Sean Donahoe: Absolutely. As long as, and I'm gonna put a little caveat there, as long as you have the ability and the capability, and the time to do that. Now the question was, investing but investing and trading, either way. Get into it, understanding how money works, how you, you have your best interests at heart. They don't. This is a thing that I talk about at lot.
Phil Newton: Exactly. At the very least, learn enough to question the person that is looking after your welfare, and have that conversation with them. Your financial welfare. You know, have enough information, to be able to ask difficult questions to the people who's looking after your money. It's your money they're looking after. They're trading on your behalf. Even the simple question of, "What are you doing, and why are you doing it?" If they can't articulate that to you, maybe you should reconsider if that's the person.
Sean Donahoe: Yeah, that's certainly a good question to ask them.
Phil Newton: That would be the minimum, the minimum criteria. Even if you don't understand what they're telling you. If they can come to you with a semi reasonable articulate answer, and if you don't understand something, just keep asking questions. Explain it to the poor farm boy in the room, as I like to say. Break it down to me further. Just understand what's going on. And from that, you'll be able to start asking more informed questions next time. And that's how your knowledge and your experience will grow. You don't have to push the buttons yourself if you don't want to, but at least ask the questions of the people who are doing it for you, and just make sure that they can give you a satisfactory answer.
Sean Donahoe: Yeah, Phil Skywalker here has the right angle. So yeah, all good. Okay, with that being said-
Phil Newton: Not my first rodeo.
Sean Donahoe: ... there you go. Ye haw! Okay, rock on.
Automated: Don't forget, if you have a question you want to ask Sean and Phil, just go to tradecanyon.com/rtquestions and your question may be featured on a future show.
Ut-oh, what's that smell? It's time to call out the Wall Street shenanigans, main stream confusion, and outright hi jinks and hocum of so called experts. Yep, it's time for Bullshit of the Week.
Sean Donahoe: So okay, Bullshit of the Week, and this one is very much a horse, trying to capture it. Gate is open, horse is gone, and you're left wondering what the hell happened.

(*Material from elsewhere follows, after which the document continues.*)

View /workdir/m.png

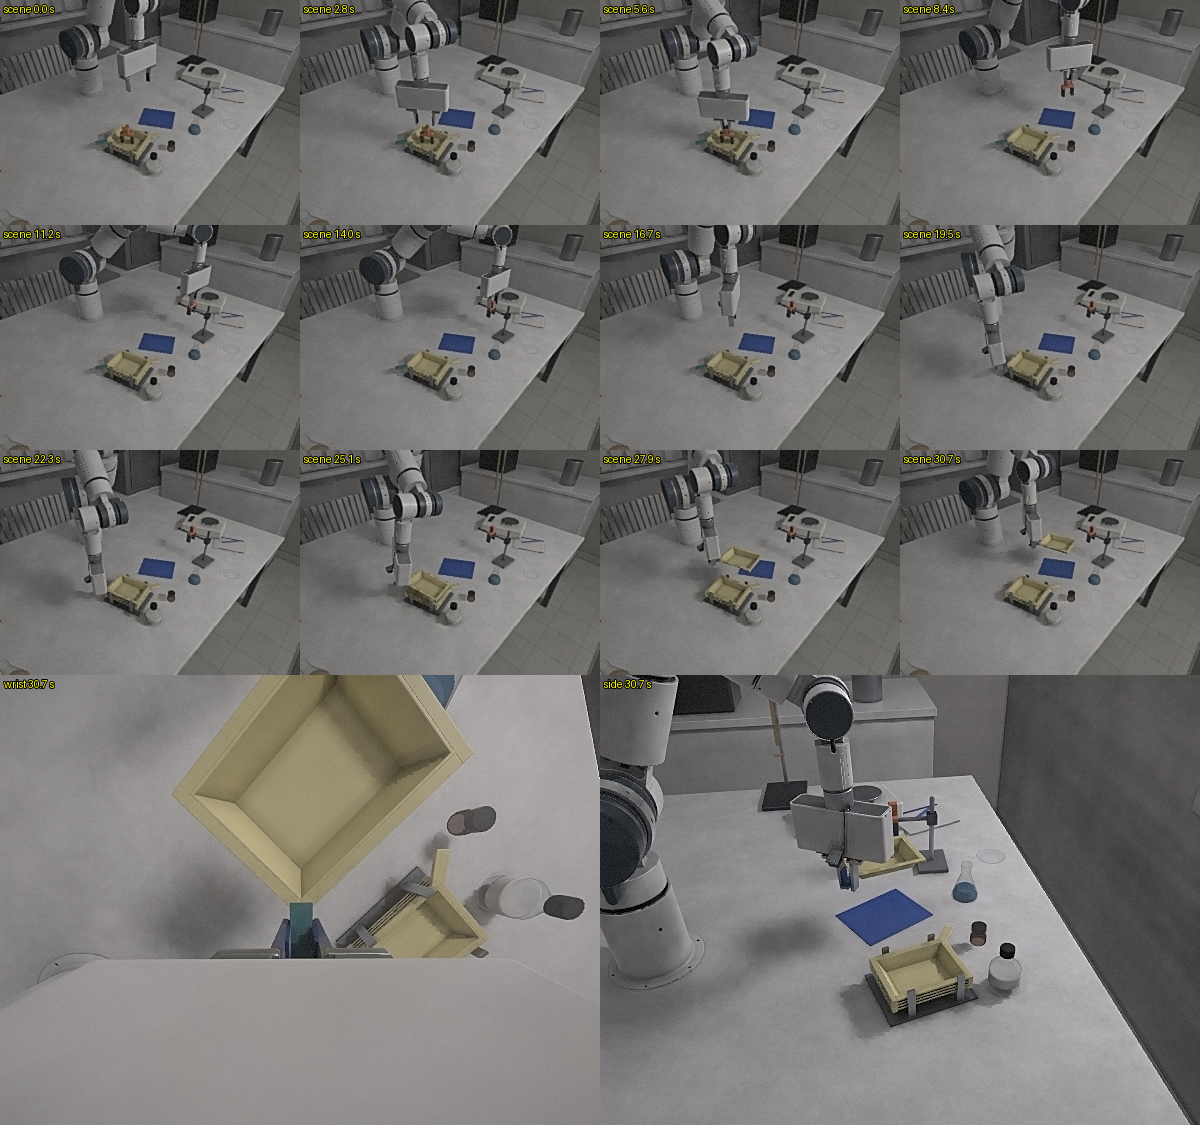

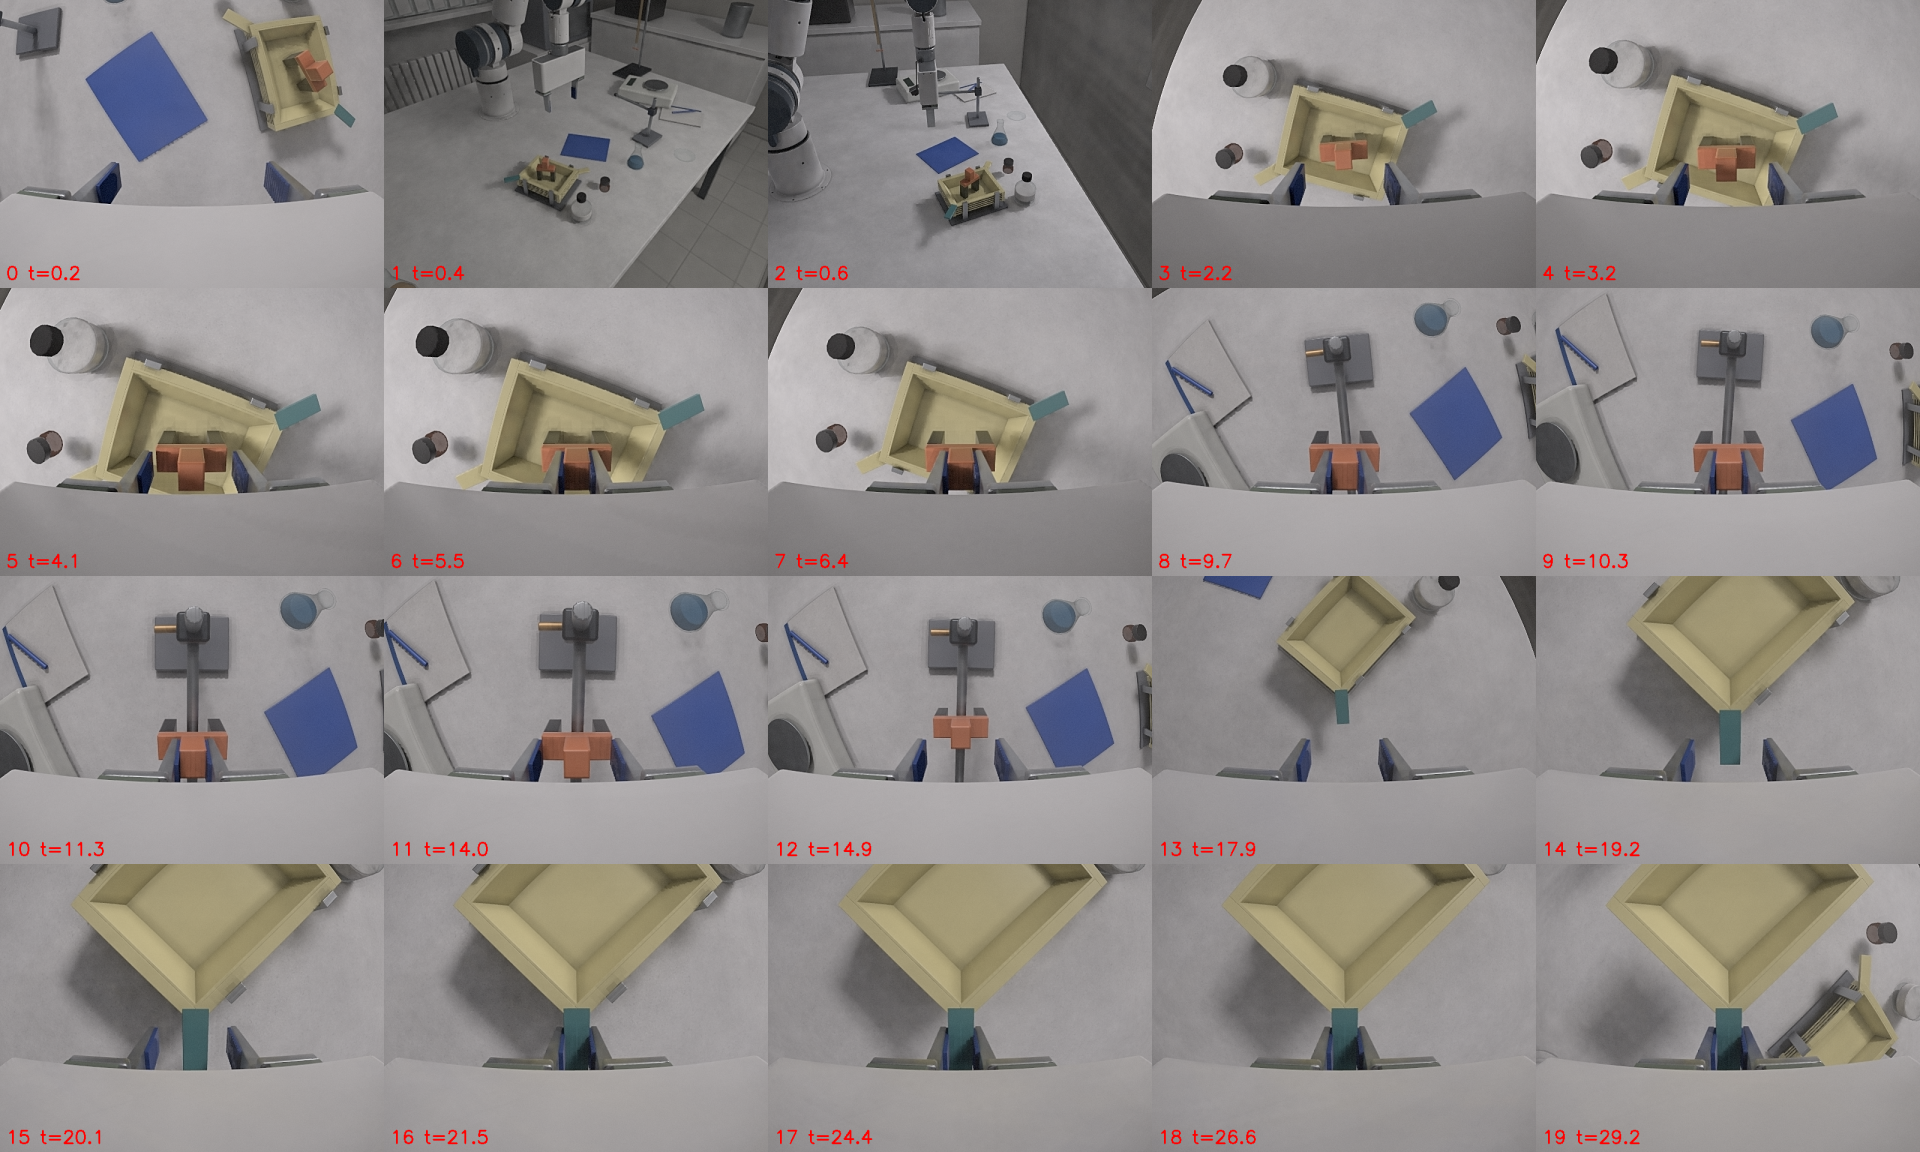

Phil Newton: You're trying to say that the horse has bolted, is that where we're going?
Sean Donahoe: It has. It has bolted. It is gone. It's picked up it's lunch basket.
Phil Newton: There's a cloud of dust in the horizon, it's well and truly out the gate, is that what you are saying?
Sean Donahoe: Indeed. And so I mean. Honestly I was kind of going through the market news and everything else, and again, this one tickled my radar. There's a few different stories, tickling the radar. But this one is the one I had to settle on, is Twitter is now using behavioral signals to mute trolls in conversations and such.
Phil Newton: Wow really, you mean they're trying to stop cyber bullying and hate crimes, and cyber nonsense, and idiots calling other idiots you know, they're an idiot. They're trying to put a clamp on that, is that what you're trying to tell me?
Sean Donahoe: My God, it's only taken 10 years.
Phil Newton: Too little, too late. They've been crying out for some type of dare I say, regulation. But then, it's very Big Brotherish when you start doing that.
Sean Donahoe: It is, and here's the thing-
Phil Newton: It's necessary though, sad to say, but unfortunately, those keyboard warriors need reigning in sometimes.
Sean Donahoe: Well yeah, and I mean, well Twitter was founded in 2006, okay, and one thing with social media is, and we've all seen it, we all know about it, is it gives people the anonymity to be assholes. And we've certainly dealt with, in many, many different businesses, we all have social media platforms.
Phil Newton: We've all got one, we don't need yours.
Sean Donahoe: Well, that's a different angle I was never gonna go down, but okay.
Phil Newton: You get the sentiment, yeah you got the sentiment.
Sean Donahoe: You get the sentiment indeed. So yeah, we've dealt with trolls and everything else over the years, and in the age of machine learning, I don't see anything wrong, or why it's taken this long to come up with a solution to deal with the troll aspect, and everything else. But it's taken all this bullshit with Cambridge Analytica, and all this scrutiny on social media platforms.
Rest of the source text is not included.